Modular QoS Command-Line Interface



As the Cisco QoS tools evolved, they became increasingly platform idiosyncratic. Commands that worked on one platform wouldn’t quite work on another, and there were always platform-specific requirements and constraints that had to be kept in mind. These idiosyncrasies made deploying QoS a laborious and often frustrating exercise, especially when deploying networkwide QoS policies, such as required by TelePresence. As an attempt to make QoS more consistent across platforms, Cisco introduced the MQC, which is a consistent, cross-platform command syntax for QoS.

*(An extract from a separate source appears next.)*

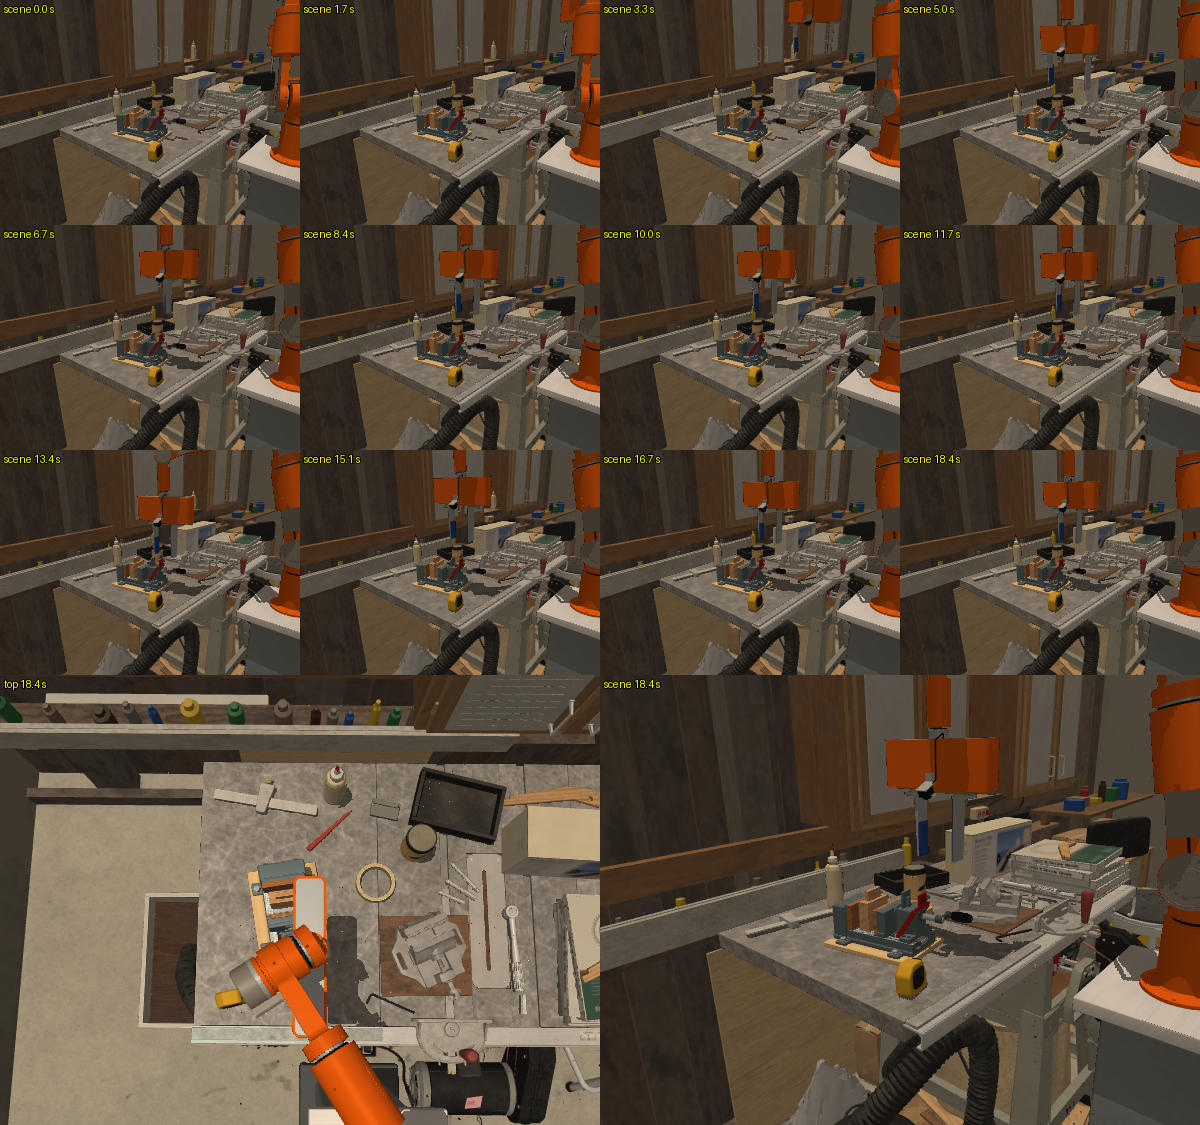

Any QoS policy requires at least three elements:
  1. Identification of what traffic the policy is to be applied to
  2. What actions should be applied to the identified traffic
  3. Where (that is, which interface) should these policies be applied, and in which direction
To correspond to these required elements, MQC has three main parts:
  1. One or more class maps that identify what traffic the policies are to be applied to
  2. policy map that details the QoS actions that are to be applied to each class of identified traffic
  3. service policy statement that attaches the policy to specific interfaces and specifies the direction (input or output) that the policy is to be applied
As you see in the examples throughout this chapter, although the syntax of MQC might seem simple enough, it allows for nearly every type of QoS policy to be expressed within it and allows these policies, for the most part, to be portable across platforms.